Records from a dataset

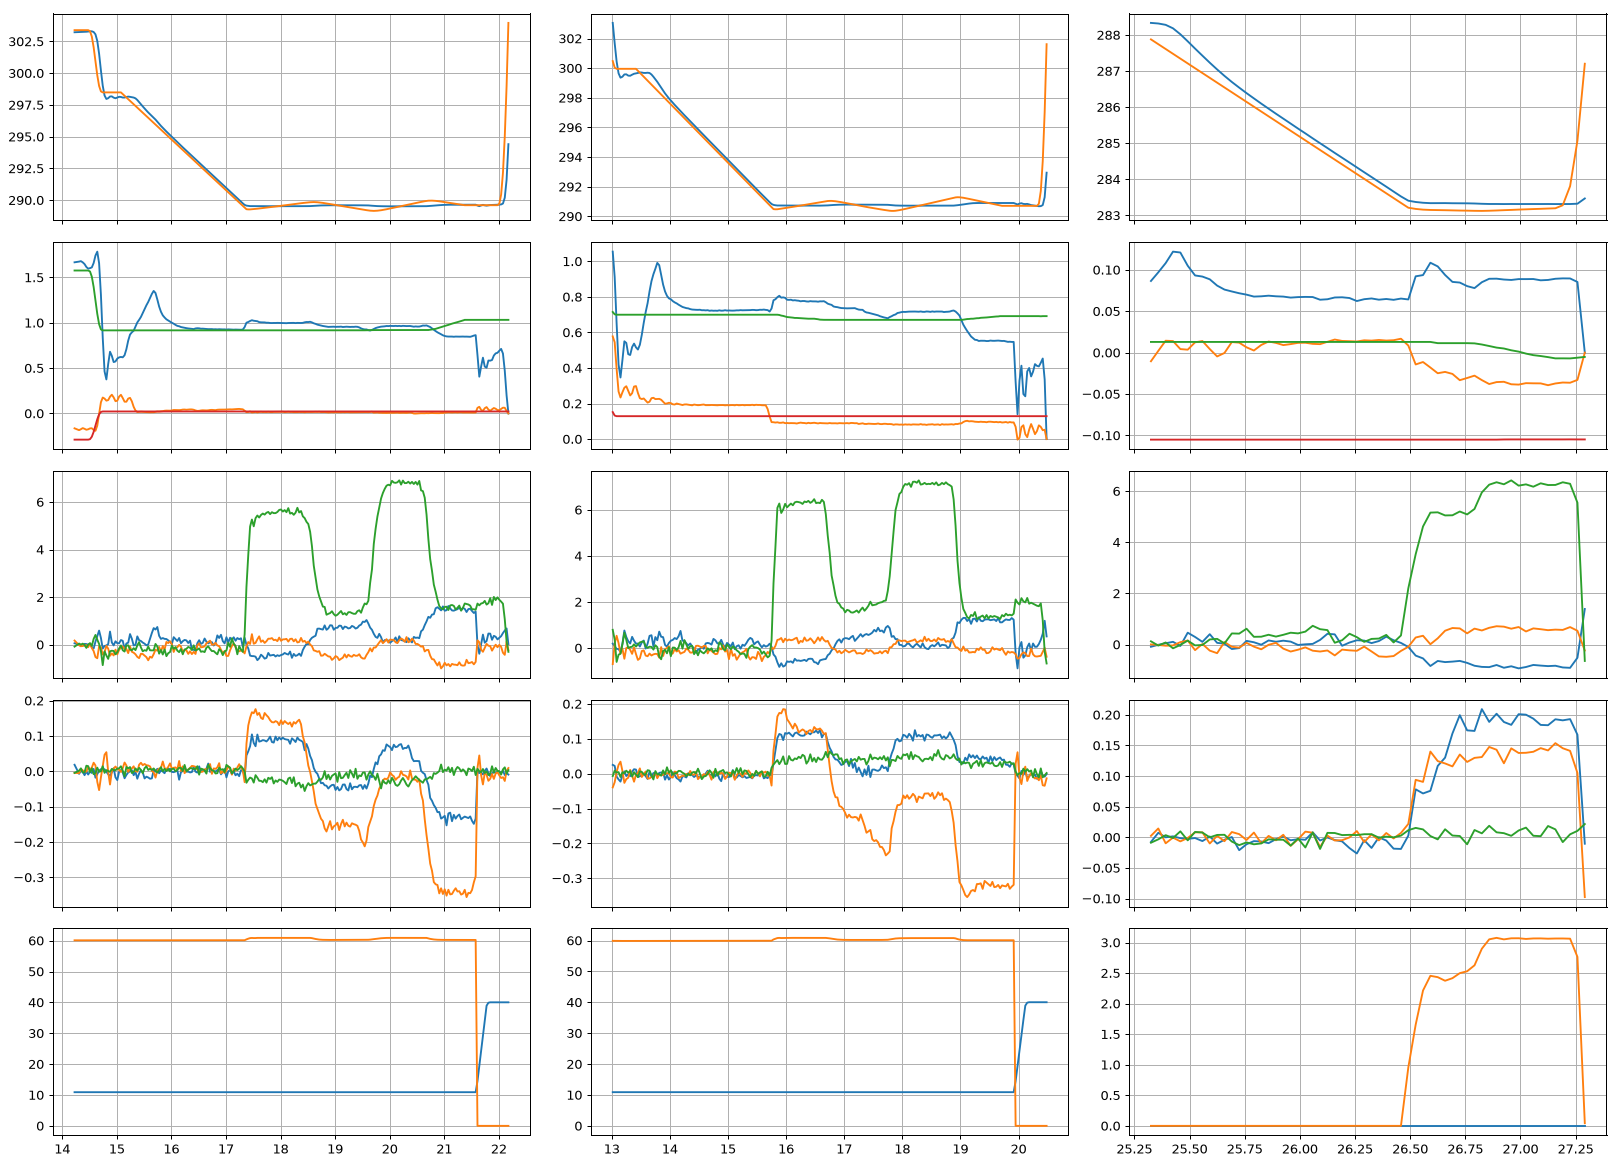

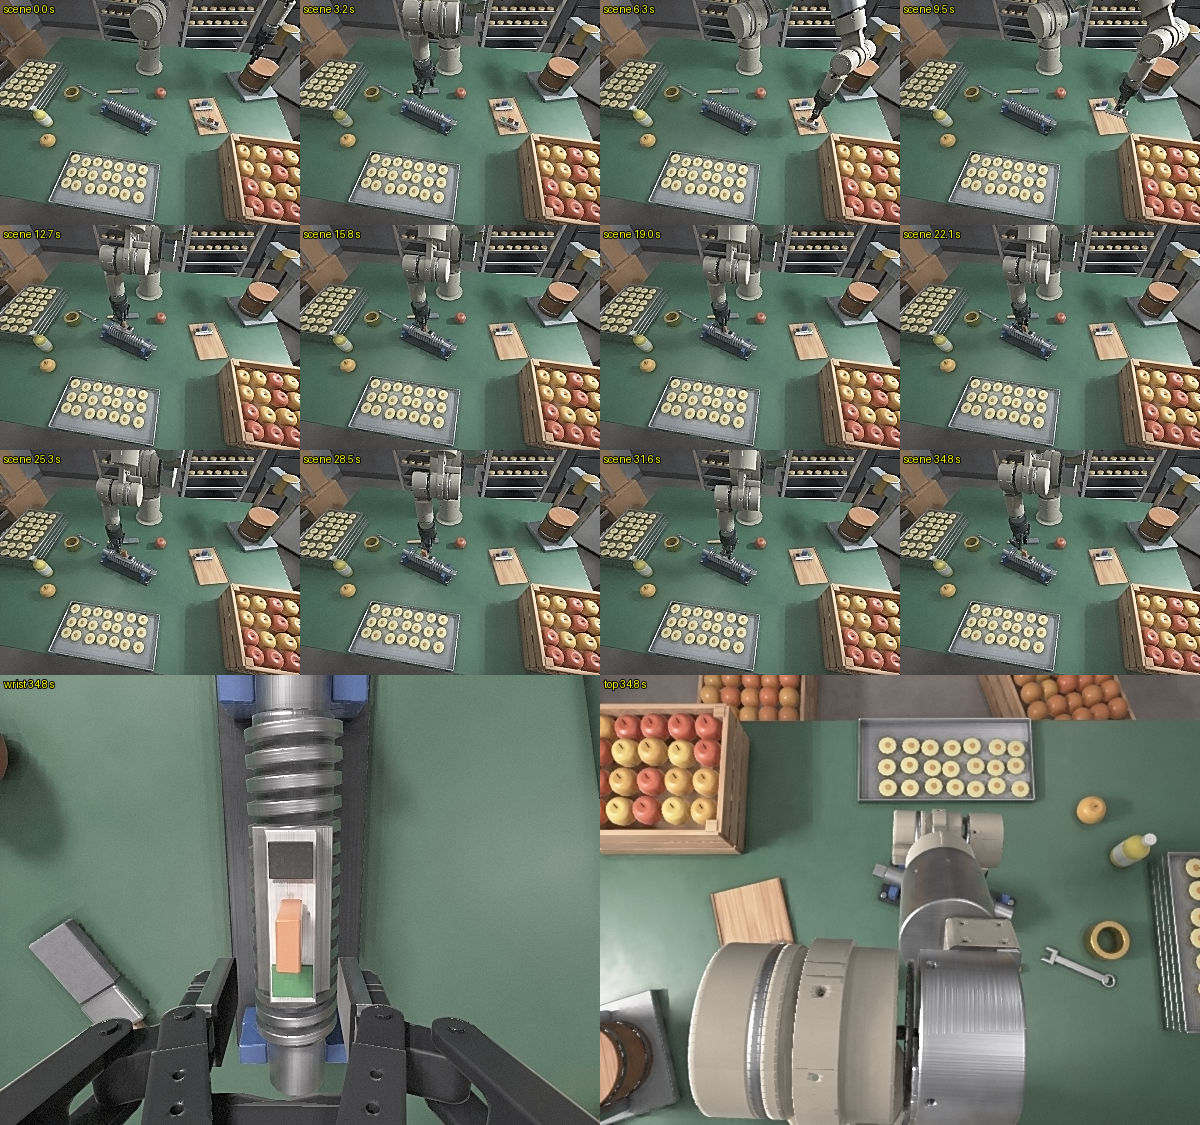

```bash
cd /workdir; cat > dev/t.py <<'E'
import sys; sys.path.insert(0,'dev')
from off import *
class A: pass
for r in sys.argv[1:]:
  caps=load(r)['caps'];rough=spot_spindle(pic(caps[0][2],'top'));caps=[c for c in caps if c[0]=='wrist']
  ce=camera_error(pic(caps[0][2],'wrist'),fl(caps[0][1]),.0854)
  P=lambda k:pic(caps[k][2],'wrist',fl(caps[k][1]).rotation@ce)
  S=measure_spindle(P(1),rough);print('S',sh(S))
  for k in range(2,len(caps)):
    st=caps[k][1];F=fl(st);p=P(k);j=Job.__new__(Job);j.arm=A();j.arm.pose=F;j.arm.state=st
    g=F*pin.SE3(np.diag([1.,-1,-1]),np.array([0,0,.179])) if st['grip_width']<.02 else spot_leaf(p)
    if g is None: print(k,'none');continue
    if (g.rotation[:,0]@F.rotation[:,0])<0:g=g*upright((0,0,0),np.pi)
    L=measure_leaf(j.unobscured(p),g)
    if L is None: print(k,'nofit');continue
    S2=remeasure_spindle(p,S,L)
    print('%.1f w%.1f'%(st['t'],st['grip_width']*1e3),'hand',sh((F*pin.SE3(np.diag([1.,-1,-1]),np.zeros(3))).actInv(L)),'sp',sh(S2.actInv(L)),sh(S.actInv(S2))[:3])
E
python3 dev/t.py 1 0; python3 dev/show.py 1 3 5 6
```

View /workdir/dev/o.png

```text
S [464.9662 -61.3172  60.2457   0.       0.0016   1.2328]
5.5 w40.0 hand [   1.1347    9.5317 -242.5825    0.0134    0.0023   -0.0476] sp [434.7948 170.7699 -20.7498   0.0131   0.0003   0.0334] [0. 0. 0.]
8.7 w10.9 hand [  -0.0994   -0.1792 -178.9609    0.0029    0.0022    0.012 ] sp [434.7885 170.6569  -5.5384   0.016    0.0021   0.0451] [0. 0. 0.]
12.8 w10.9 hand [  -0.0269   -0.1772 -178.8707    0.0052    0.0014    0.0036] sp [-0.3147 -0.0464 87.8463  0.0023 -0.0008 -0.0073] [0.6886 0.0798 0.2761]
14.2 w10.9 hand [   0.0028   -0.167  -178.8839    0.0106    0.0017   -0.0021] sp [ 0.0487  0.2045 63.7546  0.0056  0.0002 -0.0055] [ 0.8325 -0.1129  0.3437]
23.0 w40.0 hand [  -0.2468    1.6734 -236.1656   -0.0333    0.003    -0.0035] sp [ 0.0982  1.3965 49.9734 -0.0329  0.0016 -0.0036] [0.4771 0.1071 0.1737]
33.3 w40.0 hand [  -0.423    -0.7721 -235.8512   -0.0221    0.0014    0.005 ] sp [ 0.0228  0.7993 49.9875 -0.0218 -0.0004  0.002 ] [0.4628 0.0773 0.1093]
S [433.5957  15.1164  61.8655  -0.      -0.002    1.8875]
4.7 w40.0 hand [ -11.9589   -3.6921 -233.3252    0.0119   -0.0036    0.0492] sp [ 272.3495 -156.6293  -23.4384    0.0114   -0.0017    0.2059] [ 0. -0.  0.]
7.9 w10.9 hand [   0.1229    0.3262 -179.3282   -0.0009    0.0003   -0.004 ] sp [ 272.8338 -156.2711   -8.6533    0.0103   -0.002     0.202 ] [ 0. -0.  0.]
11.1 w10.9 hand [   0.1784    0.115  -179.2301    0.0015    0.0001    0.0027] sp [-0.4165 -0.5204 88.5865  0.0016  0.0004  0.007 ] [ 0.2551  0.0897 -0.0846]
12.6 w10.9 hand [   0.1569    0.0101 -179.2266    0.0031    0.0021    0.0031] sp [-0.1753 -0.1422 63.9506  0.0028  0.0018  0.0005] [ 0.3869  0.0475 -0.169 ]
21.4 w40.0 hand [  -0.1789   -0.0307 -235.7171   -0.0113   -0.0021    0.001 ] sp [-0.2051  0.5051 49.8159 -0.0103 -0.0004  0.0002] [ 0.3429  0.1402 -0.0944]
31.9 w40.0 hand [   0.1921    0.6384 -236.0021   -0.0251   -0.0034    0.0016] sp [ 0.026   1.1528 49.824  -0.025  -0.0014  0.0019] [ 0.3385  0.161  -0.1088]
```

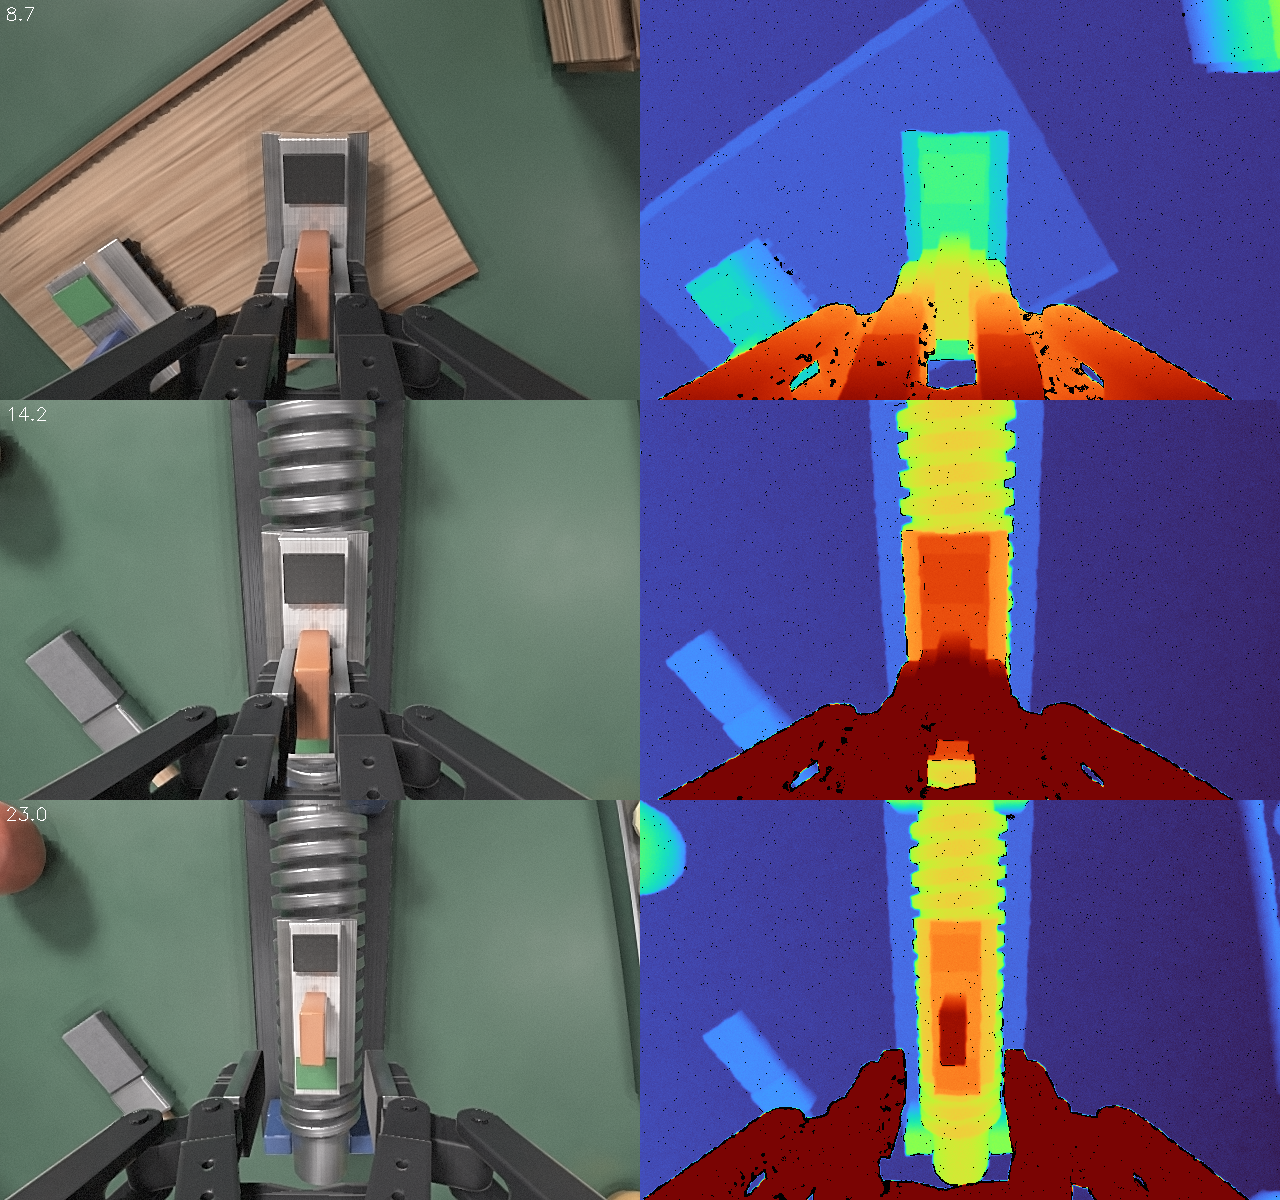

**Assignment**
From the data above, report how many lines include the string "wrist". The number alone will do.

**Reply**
3